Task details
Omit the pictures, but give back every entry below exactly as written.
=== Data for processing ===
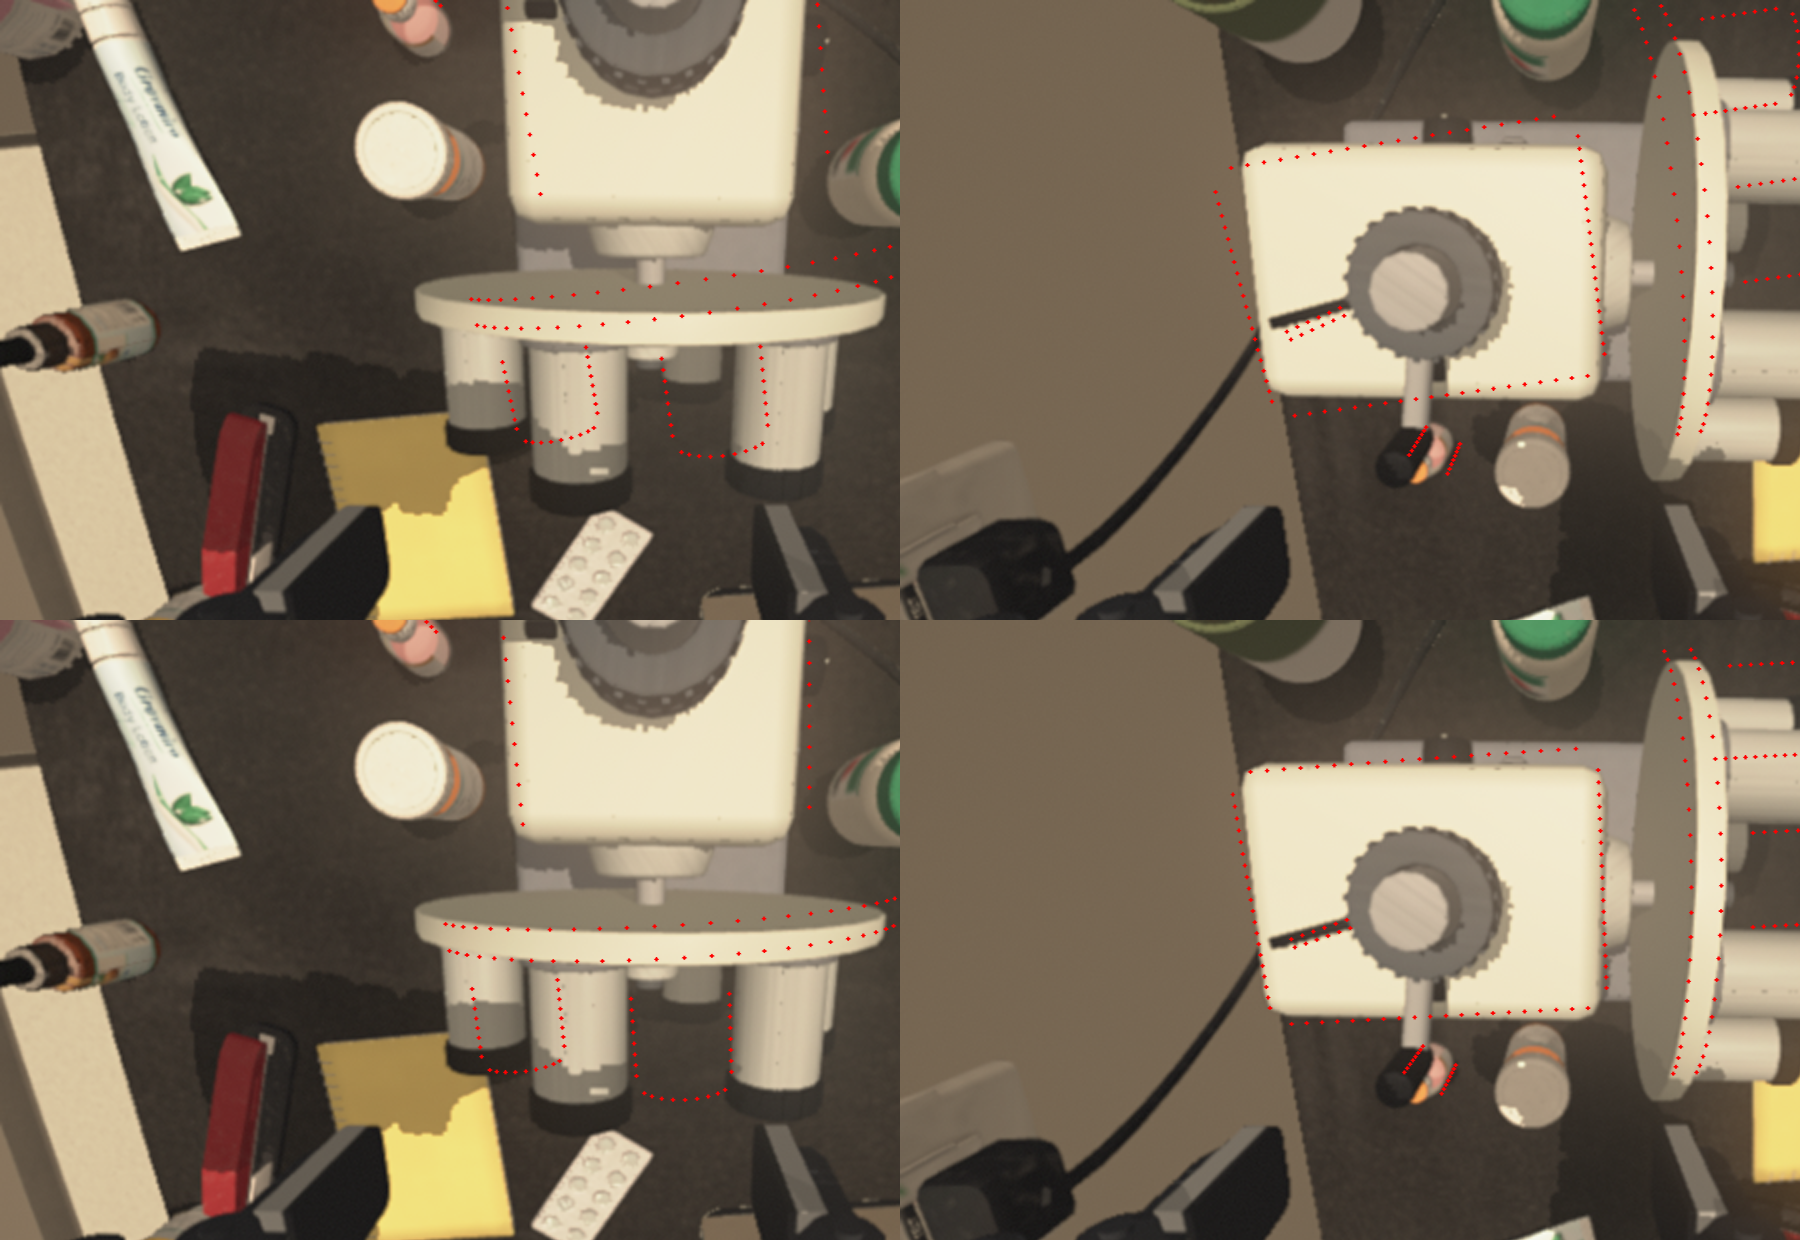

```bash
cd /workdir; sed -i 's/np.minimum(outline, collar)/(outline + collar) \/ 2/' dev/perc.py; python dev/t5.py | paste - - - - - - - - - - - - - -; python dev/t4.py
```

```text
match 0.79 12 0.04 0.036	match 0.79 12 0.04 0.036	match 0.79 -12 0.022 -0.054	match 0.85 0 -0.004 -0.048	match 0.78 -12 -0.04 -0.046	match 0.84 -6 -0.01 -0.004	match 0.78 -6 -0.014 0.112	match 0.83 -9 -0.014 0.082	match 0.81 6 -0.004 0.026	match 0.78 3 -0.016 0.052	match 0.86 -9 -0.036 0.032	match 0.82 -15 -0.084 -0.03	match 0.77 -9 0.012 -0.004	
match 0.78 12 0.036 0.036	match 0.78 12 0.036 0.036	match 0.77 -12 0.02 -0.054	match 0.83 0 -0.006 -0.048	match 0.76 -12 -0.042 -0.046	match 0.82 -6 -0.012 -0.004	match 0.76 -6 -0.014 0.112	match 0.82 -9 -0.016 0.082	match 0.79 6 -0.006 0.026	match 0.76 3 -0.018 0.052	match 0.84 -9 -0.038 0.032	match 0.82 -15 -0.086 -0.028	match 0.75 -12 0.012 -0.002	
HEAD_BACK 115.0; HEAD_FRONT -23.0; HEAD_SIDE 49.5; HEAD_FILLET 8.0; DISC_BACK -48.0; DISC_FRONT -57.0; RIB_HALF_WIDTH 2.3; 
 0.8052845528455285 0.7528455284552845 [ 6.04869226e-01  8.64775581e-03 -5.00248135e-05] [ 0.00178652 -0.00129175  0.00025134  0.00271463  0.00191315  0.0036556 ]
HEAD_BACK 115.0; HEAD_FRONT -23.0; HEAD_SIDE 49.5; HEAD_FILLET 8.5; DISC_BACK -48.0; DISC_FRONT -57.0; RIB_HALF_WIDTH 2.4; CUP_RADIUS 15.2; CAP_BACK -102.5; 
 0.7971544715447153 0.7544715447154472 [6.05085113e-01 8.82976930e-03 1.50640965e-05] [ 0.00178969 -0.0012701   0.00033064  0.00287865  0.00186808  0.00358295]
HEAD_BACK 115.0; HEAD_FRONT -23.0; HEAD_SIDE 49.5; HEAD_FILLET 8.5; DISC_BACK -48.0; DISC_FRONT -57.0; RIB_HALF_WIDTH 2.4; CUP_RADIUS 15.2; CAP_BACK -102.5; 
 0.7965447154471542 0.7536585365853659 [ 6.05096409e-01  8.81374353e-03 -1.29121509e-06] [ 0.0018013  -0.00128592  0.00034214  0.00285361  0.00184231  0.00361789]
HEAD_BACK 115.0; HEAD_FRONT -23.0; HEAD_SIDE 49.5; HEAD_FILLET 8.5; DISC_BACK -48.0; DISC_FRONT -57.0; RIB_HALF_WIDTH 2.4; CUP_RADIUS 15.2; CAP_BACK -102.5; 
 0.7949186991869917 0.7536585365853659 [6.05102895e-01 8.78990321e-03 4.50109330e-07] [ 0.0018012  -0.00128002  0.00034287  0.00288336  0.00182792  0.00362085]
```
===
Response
```bash
cd /workdir; sed -i 's/np.minimum(outline, collar)/(outline + collar) \/ 2/' dev/perc.py; python dev/t5.py | paste - - - - - - - - - - - - - -; python dev/t4.py
```

```text
match 0.79 12 0.04 0.036	match 0.79 12 0.04 0.036	match 0.79 -12 0.022 -0.054	match 0.85 0 -0.004 -0.048	match 0.78 -12 -0.04 -0.046	match 0.84 -6 -0.01 -0.004	match 0.78 -6 -0.014 0.112	match 0.83 -9 -0.014 0.082	match 0.81 6 -0.004 0.026	match 0.78 3 -0.016 0.052	match 0.86 -9 -0.036 0.032	match 0.82 -15 -0.084 -0.03	match 0.77 -9 0.012 -0.004	
match 0.78 12 0.036 0.036	match 0.78 12 0.036 0.036	match 0.77 -12 0.02 -0.054	match 0.83 0 -0.006 -0.048	match 0.76 -12 -0.042 -0.046	match 0.82 -6 -0.012 -0.004	match 0.76 -6 -0.014 0.112	match 0.82 -9 -0.016 0.082	match 0.79 6 -0.006 0.026	match 0.76 3 -0.018 0.052	match 0.84 -9 -0.038 0.032	match 0.82 -15 -0.086 -0.028	match 0.75 -12 0.012 -0.002	
HEAD_BACK 115.0; HEAD_FRONT -23.0; HEAD_SIDE 49.5; HEAD_FILLET 8.0; DISC_BACK -48.0; DISC_FRONT -57.0; RIB_HALF_WIDTH 2.3; 
 0.8052845528455285 0.7528455284552845 [ 6.04869226e-01  8.64775581e-03 -5.00248135e-05] [ 0.00178652 -0.00129175  0.00025134  0.00271463  0.00191315  0.0036556 ]
HEAD_BACK 115.0; HEAD_FRONT -23.0; HEAD_SIDE 49.5; HEAD_FILLET 8.5; DISC_BACK -48.0; DISC_FRONT -57.0; RIB_HALF_WIDTH 2.4; CUP_RADIUS 15.2; CAP_BACK -102.5; 
 0.7971544715447153 0.7544715447154472 [6.05085113e-01 8.82976930e-03 1.50640965e-05] [ 0.00178969 -0.0012701   0.00033064  0.00287865  0.00186808  0.00358295]
HEAD_BACK 115.0; HEAD_FRONT -23.0; HEAD_SIDE 49.5; HEAD_FILLET 8.5; DISC_BACK -48.0; DISC_FRONT -57.0; RIB_HALF_WIDTH 2.4; CUP_RADIUS 15.2; CAP_BACK -102.5; 
 0.7965447154471542 0.7536585365853659 [ 6.05096409e-01  8.81374353e-03 -1.29121509e-06] [ 0.0018013  -0.00128592  0.00034214  0.00285361  0.00184231  0.00361789]
HEAD_BACK 115.0; HEAD_FRONT -23.0; HEAD_SIDE 49.5; HEAD_FILLET 8.5; DISC_BACK -48.0; DISC_FRONT -57.0; RIB_HALF_WIDTH 2.4; CUP_RADIUS 15.2; CAP_BACK -102.5; 
 0.7949186991869917 0.7536585365853659 [6.05102895e-01 8.78990321e-03 4.50109330e-07] [ 0.0018012  -0.00128002  0.00034287  0.00288336  0.00182792  0.00362085]
```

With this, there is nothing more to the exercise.